少々理解が難しいと思うので、先ほどの「兄弟」を例にあげると、生活をする中で「兄弟」というものに対しては、ぼんやりとそれはどんなものかイメージすることができ、子どもは兄弟についての認識を持つが、それ自体がどのような定義か、は正しく自覚していません。(生活的概念)

それを学校などで、兄弟とは、「 片親または両親を同じくする男の子供たち。兄と弟。また、その間柄。けいてい。... (goo辞書参照)」と先生から教わることで、を間接的にその対象同士の関係性を理解することができるのです。(科学的概念)

これを学んだ後に今まで経験の中で「ぼんやりとそれはどんなものかイメージ」していたものが、鮮明なものに変わります。(生活的概念と科学的概念の行き来成立)

行き来が必要な理由としては、「科学的概念」を理解する前は、これまで「生活的概念」の中で認識してきた「兄弟」の意味自体が間違って認識していた可能性もあります。実際に様々な状況において間違った思い込みやそもそも考えたことはなかったことなどが存在しています。「生活的概念」は非自覚的なものであるからです。

ですので、「科学的概念」と「生活的概念」の双方を理解することにより、その対象について初めて正しく理解することができます

これは、反対方向のパターンもあり、未だ日常で経験したことのないものでも、先に「科学的概念」としてそれぞれの概念を理解してから、実社会に出て「あ、なるほどな」と理解することがあります。

まさに「当事者意識を持つ」というのはこのことか!ということですね。

理論と経験がお互いにつながって初めて、これは必要だ、と感じるわけです。学校の授業で学ぶことの多くは「科学的概念」であり、それが実社会でどうつながっているのかよくわからないから生徒は退屈に感じるかもしれません。

そして大人になって初めてより多様な生活様式となり、そこで経験することによって、初めて学校で学んでいた「科学的概念」に対する重要性を理解する、ということです。

「話しことば」と「書きことば」について

上の関係性を理解するために、もう少し本の内容を紹介していきます。本著では、『思考と言語』内に登場する記述が多く紹介されており、言語に注目する部分があります。

私自身も過去のブログで、学びと言語習得の例にあげたものを書いています。『学びとは何か?』今井むつみ著でも紹介されています。

言いたいのは、言語学習のプロセスは、あらゆる他分野の学習の根源的なものを体現しているものであります。言語を知ることで、あらゆる知識システムが構築されていくわけです。反対に言語がわからなければ、記事を読んだって、話を聞いたって、何もわからないわけです。それ故に言語は他の知識や経験を積み重ねていく上で極めて重要な役割を担っています。

少し脱線しましたが、ここから「話しことば」と「書きことば」について記述していきます。
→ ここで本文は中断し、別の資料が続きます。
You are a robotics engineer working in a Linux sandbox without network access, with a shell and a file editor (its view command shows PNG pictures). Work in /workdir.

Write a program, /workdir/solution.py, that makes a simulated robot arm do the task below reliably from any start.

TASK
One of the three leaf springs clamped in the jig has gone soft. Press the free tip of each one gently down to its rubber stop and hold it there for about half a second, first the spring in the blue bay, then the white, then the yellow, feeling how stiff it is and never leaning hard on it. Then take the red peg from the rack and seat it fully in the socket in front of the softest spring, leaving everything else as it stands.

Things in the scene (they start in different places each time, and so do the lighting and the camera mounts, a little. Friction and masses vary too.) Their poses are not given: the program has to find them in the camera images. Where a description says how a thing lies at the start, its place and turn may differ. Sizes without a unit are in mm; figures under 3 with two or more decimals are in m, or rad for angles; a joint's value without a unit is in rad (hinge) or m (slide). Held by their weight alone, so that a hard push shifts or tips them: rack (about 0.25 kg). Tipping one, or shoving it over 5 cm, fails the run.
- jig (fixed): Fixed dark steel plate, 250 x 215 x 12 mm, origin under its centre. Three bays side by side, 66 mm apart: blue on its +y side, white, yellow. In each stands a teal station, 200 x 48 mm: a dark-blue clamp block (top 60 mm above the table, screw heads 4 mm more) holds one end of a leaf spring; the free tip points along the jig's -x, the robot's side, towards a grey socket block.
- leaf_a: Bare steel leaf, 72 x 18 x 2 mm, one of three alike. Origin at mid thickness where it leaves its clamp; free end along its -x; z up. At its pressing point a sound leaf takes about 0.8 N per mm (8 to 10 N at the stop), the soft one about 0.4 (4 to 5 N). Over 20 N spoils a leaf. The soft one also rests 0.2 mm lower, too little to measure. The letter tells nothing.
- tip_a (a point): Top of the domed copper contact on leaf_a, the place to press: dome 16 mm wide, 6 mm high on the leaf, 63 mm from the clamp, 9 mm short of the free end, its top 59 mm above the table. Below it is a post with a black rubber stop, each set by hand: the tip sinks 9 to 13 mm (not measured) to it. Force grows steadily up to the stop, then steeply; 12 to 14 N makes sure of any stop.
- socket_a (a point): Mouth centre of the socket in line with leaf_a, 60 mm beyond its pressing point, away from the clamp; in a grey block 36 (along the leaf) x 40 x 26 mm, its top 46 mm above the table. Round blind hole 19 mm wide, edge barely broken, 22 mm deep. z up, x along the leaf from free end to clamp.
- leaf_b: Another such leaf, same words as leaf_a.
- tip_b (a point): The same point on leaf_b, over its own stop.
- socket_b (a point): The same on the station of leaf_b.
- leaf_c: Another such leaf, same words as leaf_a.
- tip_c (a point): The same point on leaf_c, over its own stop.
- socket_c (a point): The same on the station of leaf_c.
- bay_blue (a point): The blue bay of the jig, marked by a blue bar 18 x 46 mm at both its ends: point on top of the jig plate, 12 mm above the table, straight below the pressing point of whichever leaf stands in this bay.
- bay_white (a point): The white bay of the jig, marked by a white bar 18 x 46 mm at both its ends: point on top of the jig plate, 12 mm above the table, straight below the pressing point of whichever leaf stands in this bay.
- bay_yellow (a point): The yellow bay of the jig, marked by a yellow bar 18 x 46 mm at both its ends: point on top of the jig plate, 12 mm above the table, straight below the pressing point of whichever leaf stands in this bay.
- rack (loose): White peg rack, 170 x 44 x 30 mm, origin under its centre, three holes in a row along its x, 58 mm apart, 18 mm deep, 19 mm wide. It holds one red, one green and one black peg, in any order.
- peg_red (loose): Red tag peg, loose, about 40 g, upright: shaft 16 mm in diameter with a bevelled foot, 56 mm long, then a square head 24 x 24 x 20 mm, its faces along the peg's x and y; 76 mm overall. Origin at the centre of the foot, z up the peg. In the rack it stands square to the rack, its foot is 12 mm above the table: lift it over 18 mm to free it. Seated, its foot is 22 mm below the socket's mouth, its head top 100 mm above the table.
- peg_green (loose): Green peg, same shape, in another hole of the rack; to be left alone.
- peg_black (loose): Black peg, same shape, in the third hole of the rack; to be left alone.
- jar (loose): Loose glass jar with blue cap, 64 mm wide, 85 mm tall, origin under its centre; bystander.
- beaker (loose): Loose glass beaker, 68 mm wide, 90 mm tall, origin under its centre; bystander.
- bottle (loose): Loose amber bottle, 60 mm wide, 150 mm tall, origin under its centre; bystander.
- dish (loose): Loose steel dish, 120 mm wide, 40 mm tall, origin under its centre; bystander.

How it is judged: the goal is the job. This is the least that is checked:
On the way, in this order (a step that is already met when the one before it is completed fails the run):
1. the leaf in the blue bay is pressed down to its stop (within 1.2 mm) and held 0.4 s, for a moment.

突然ですが、みなさんは自分の母語を話すことはどのように学んだでしょうか?

子どもは、就学前から既に母語の実践的文法を習得していますが、それを自覚していません。たとえば、「絵をかく」「絵をかこう」「絵をかいた」「絵をかけば」のような語形変化を日常会話のなかでは正しく使い分けることができます。(p.107)
しかし、そのような状況を離れて、例えば「かく」という動詞を特別に取り出して、語形変化をさせようとすると、子どもは困ってしまいます。(p.107)

確かに日本語を母語とする私はなぜ日本語が話せるようになったのか覚えていません。それは、日々の生活のなかで「生活的概念(自然発生的概念)」として言語を捉えて、いつの間にかできるようになりました。

そして小学生にとって「読書感想文」や「作文」が大変な思い出として残っているのは、これまで「自然発生的概念」に使っていた言語(話しことば)を「科学的概念」を理解しないと表現することのできない(書きことば)ものにしていかなければならなく、これらの接続部分がとても大変なこと、だからです。

そもそも小学生にとって言葉の意味や言葉と言葉のつながりについて考えたことはなく、それぞれを考えることが大変だからです。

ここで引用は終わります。